A Monteggia fracture is by definition a radial head dislocation with a concomitant ulnar fracture.

Obtaining as well as interpreting adequate and goodquality radiographs properly is the most important step in successful recognition and treatment of Monteggia fractures. Preventing delayed diagnosis is a major concern.

Bado classified four subtypes while adding another subtype group as Monteggia equivalent injuries. There are many types mentioned in the literature. However, there was no case reporting any lateral dislocation of the radial head with concomitant fracture of both bones.

Treatment with a radial implantation only, although literature suggests preliminary ulnar fixation, was also successful in our case without any complication.

2. Case Presentation

A 5-year-old patient was sent to our orthopaedic outpatient clinic from another emergency clinic with a diagnosis of a both-bone forearm fracture. It was reported that he fell on his hand. His arm was stabilized with a long arm aircast when he came, but no intervention of any kind was performed. Existing forearm biplanar radiographs obtained in the outside clinic confirmed the diagnosis (Figure 1).

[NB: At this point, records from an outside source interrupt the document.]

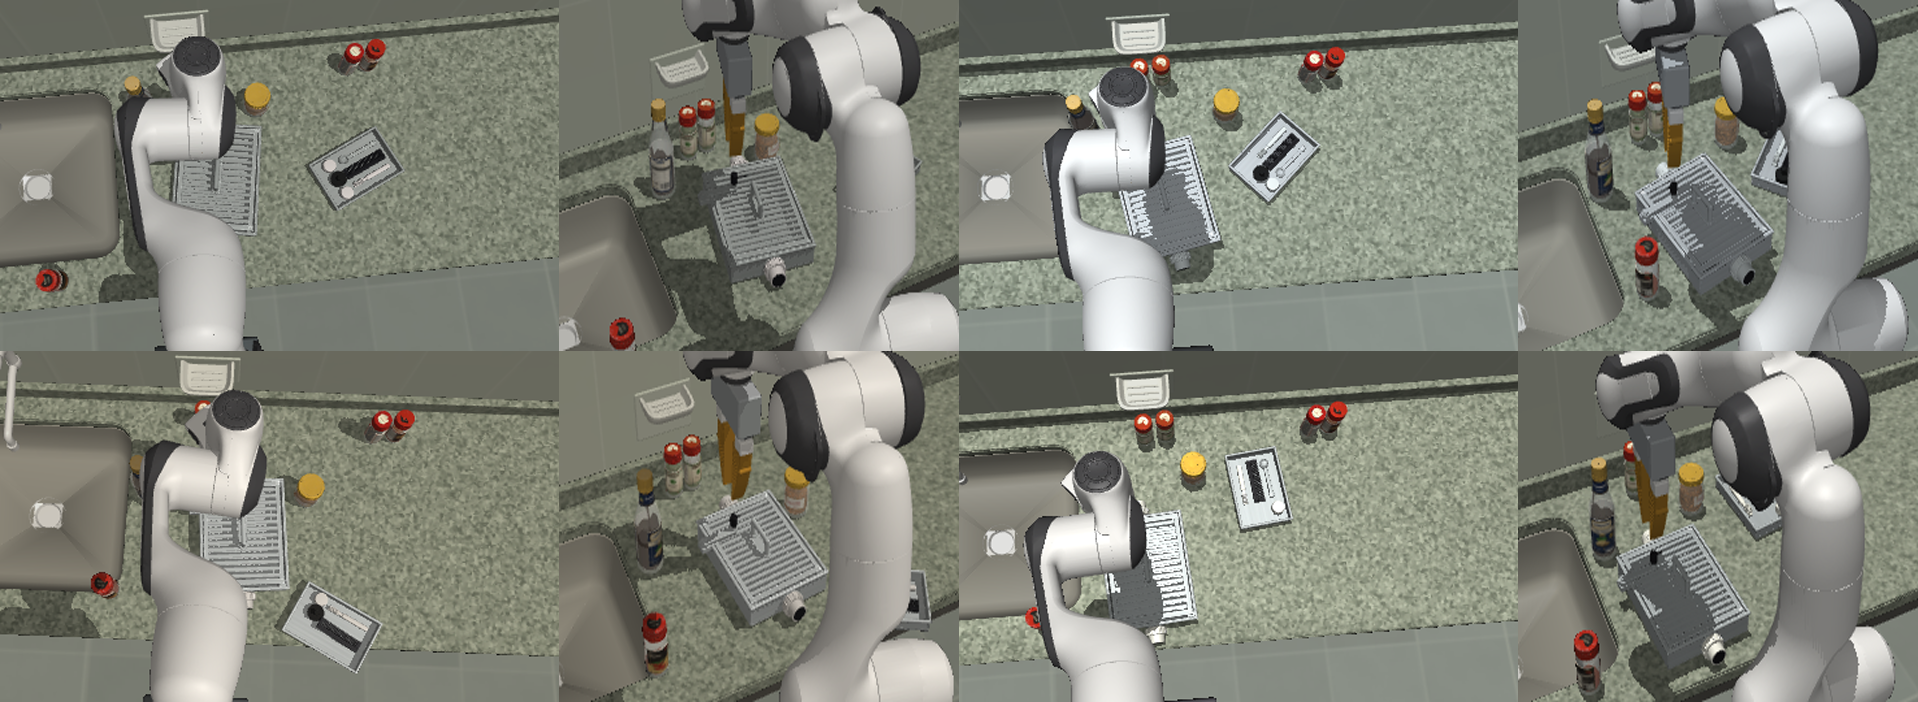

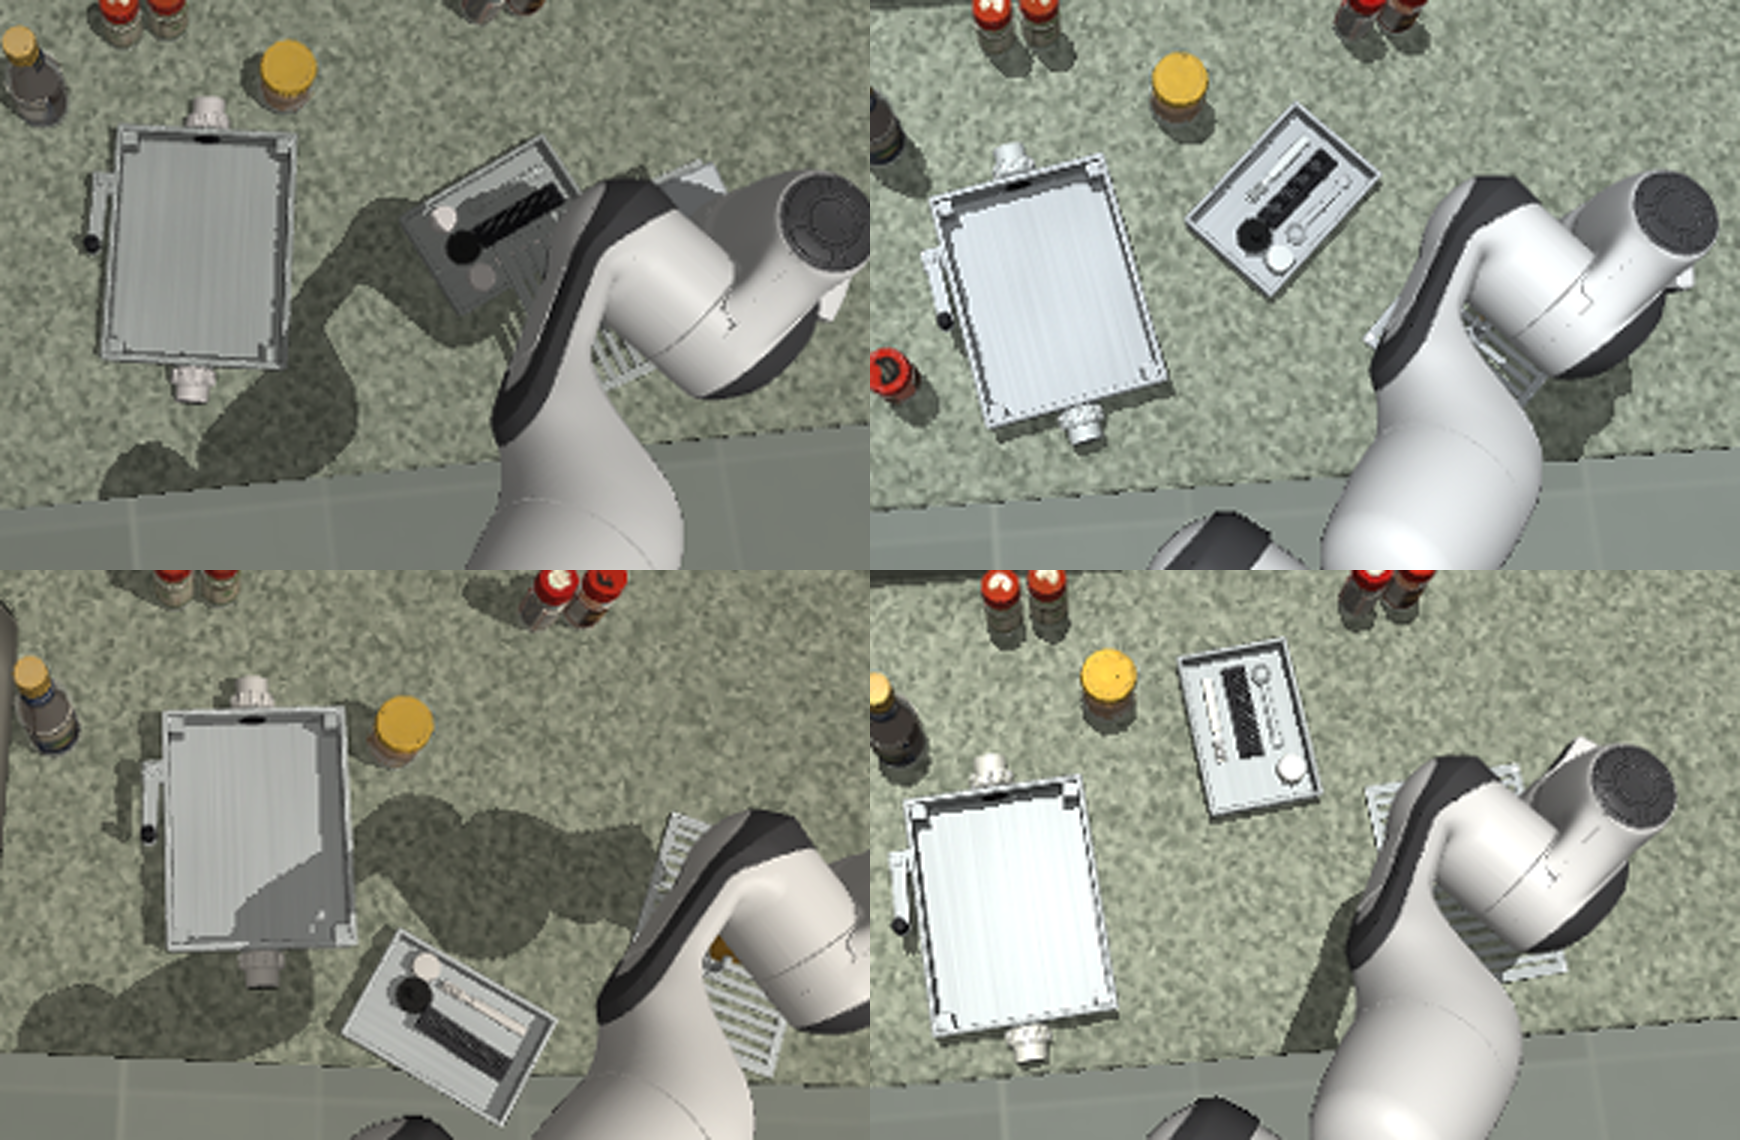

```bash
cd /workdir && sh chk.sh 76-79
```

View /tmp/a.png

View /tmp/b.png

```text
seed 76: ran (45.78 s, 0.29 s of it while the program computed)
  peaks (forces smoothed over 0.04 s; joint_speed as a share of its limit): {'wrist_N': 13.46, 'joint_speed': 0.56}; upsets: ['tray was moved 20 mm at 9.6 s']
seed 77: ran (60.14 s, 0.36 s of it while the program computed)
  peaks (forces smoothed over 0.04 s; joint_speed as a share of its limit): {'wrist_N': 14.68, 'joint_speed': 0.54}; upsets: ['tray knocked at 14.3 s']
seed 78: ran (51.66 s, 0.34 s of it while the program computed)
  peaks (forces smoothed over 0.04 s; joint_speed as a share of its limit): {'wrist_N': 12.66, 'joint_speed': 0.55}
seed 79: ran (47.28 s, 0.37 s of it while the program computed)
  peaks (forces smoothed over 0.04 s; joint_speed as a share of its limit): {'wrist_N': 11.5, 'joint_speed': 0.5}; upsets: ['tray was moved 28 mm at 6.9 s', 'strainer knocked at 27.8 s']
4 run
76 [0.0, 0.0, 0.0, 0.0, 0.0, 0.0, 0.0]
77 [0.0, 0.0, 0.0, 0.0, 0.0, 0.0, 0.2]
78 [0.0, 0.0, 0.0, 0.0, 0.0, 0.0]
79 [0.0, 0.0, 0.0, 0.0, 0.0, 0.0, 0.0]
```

There were no true elbow radiographs. Closed reduction and cast application were performed. Control radiographs revealed a lateral radial head dislocation. Operative intervention was planned and performed.

2.1. Investigations. Existing radiographs showed no true elbow views and forearm radiographs were taken under suboptimal conditions (Figure 1). After our closed reduction, biplanar forearm and elbow radiographies were taken of both arms (Figure 2).

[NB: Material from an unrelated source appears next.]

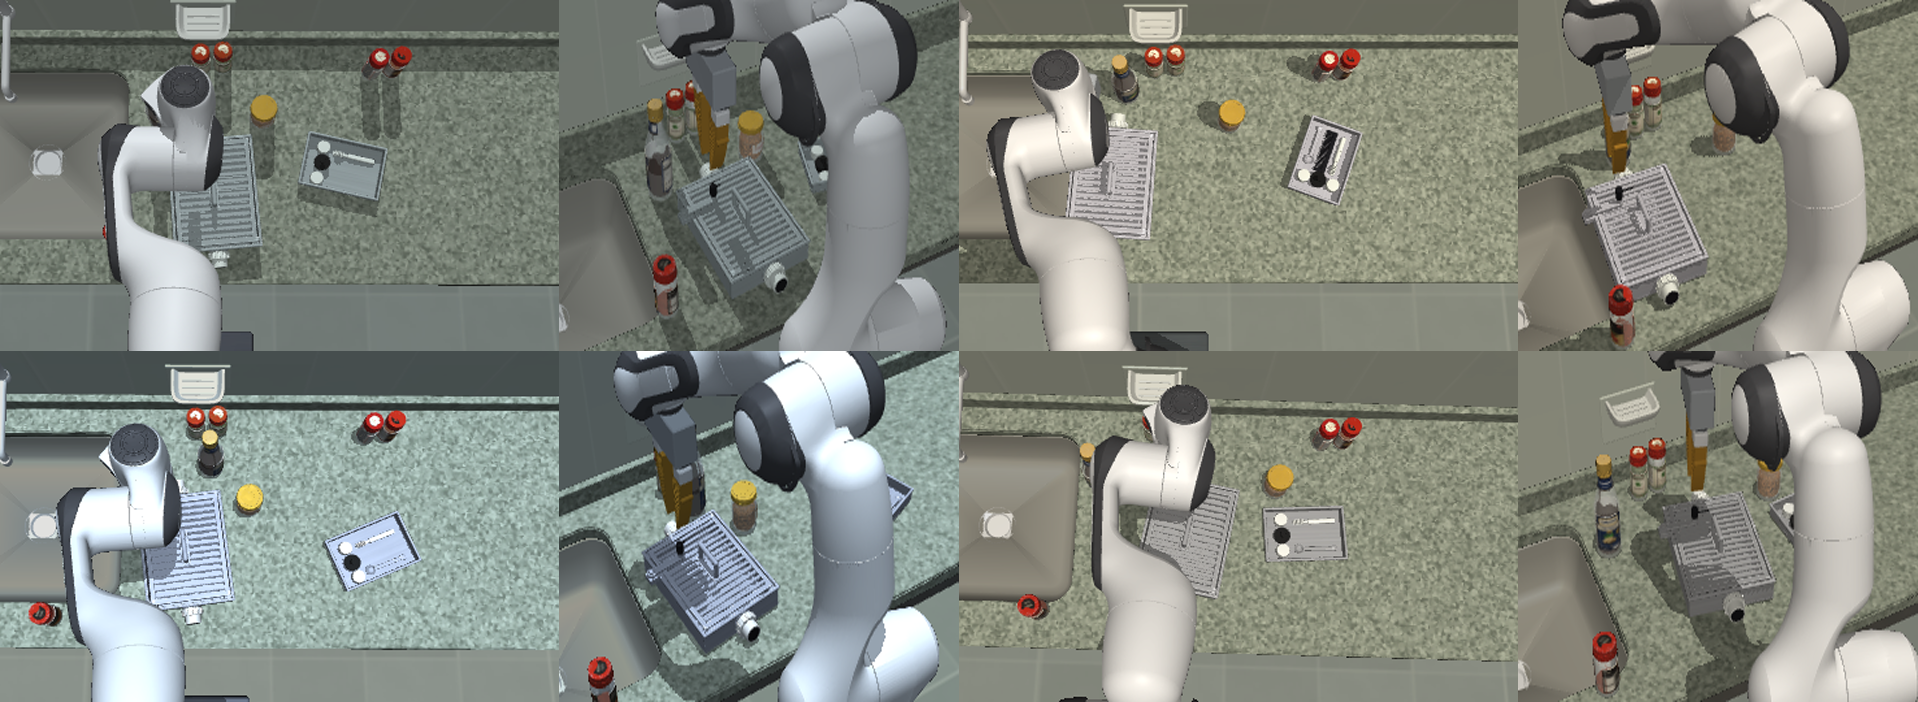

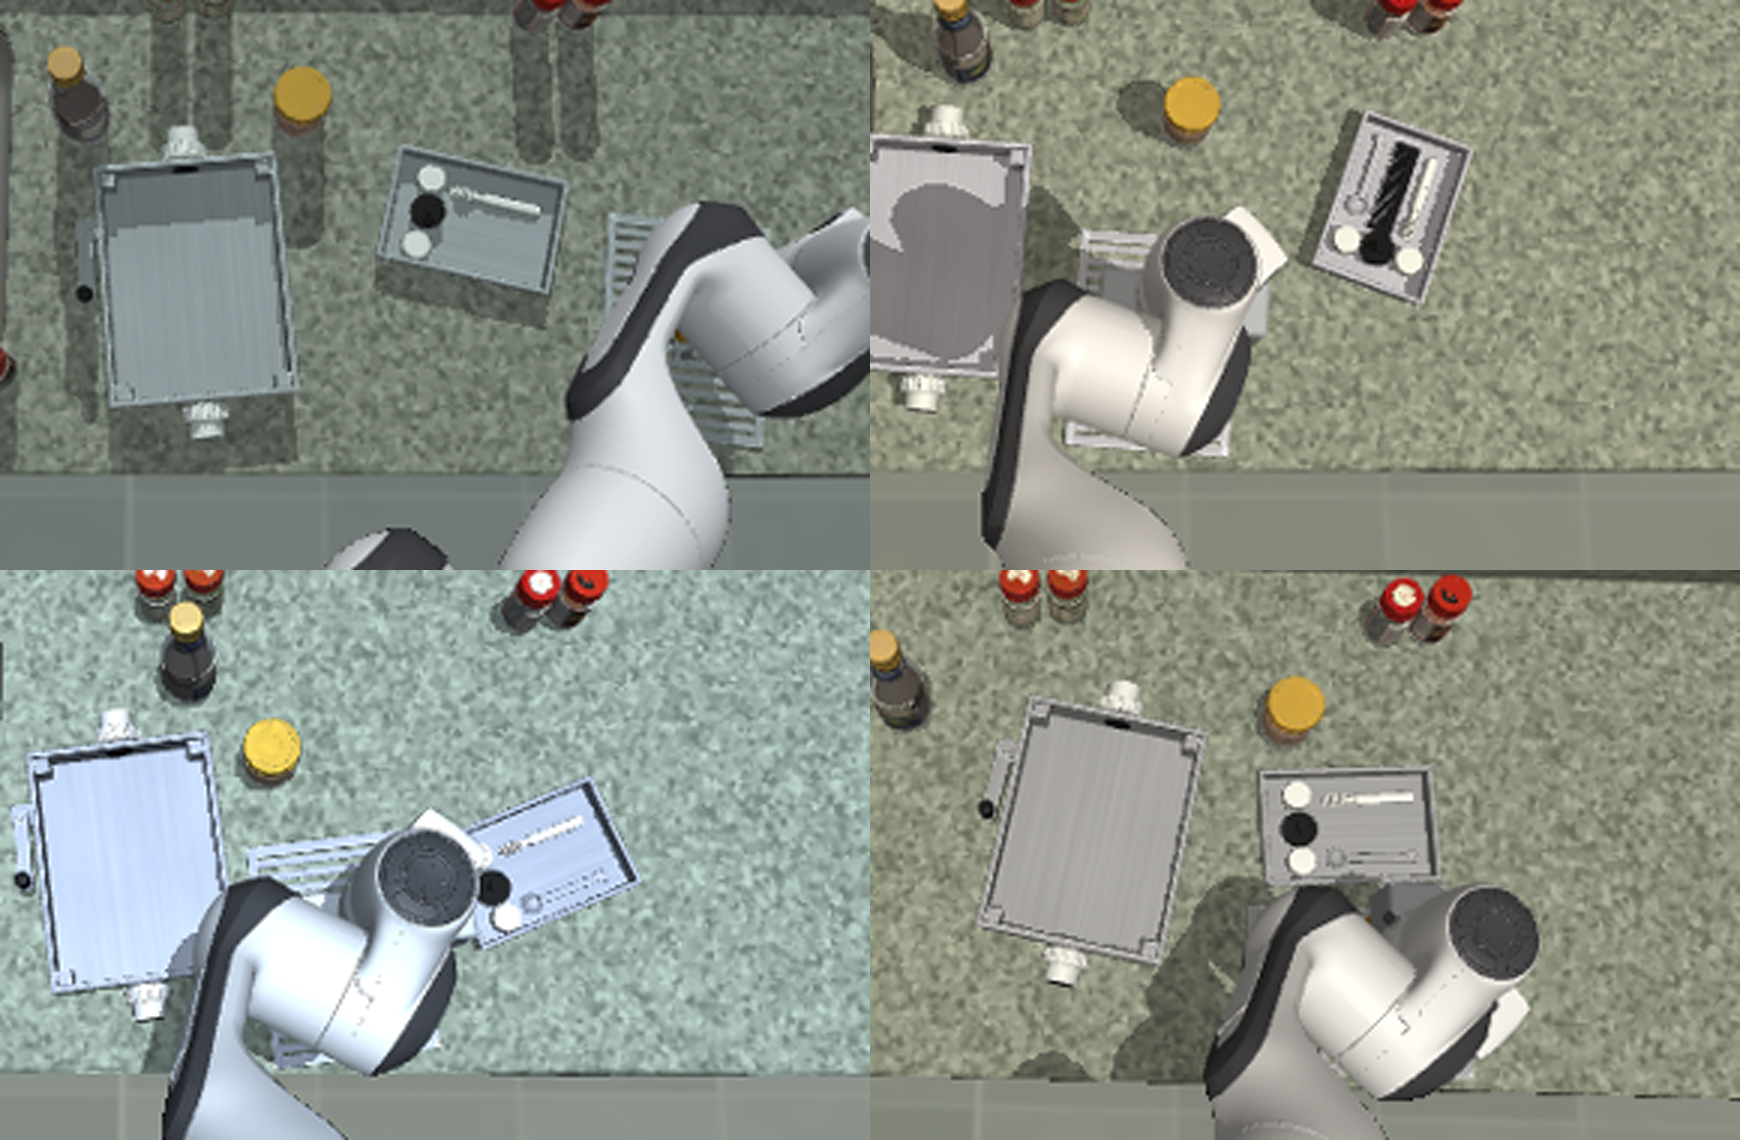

2.2. Differential Diagnosis. The patient was diagnosed first with a both-bone forearm fracture. Existing radiographs (Figure 1), although taken under suboptimal conditions, revealed no malalignment of the radiocapitellar line, a line drawn along the long axis of the radial neck, which should bisect the capitellum on all projections [1]. Therefore an anterior radial head dislocation was excluded.

In case of a Monteggia fracture-dislocation, both bone forearm fractures exist with anterior displacement of radial head according to the Bado classification [2]. Radiographs taken after closed reduction and cast application, however, revealed a lateral dislocation of the radial head (Figure 2). The ulna was reduced (Figure 3). Operative intervention was planned.

3. Treatment

The ulna was anatomically reduced after closed reduction (Figure 3). An intramedullary Kirschner wire was implanted into the radius. Intraoperative fluoroscopy images revealed the successful reduction of the radial head and proved the already reduced ulna to be stable. No surgical intervention for stabilization of ulna was planned and a long arm cast was applied.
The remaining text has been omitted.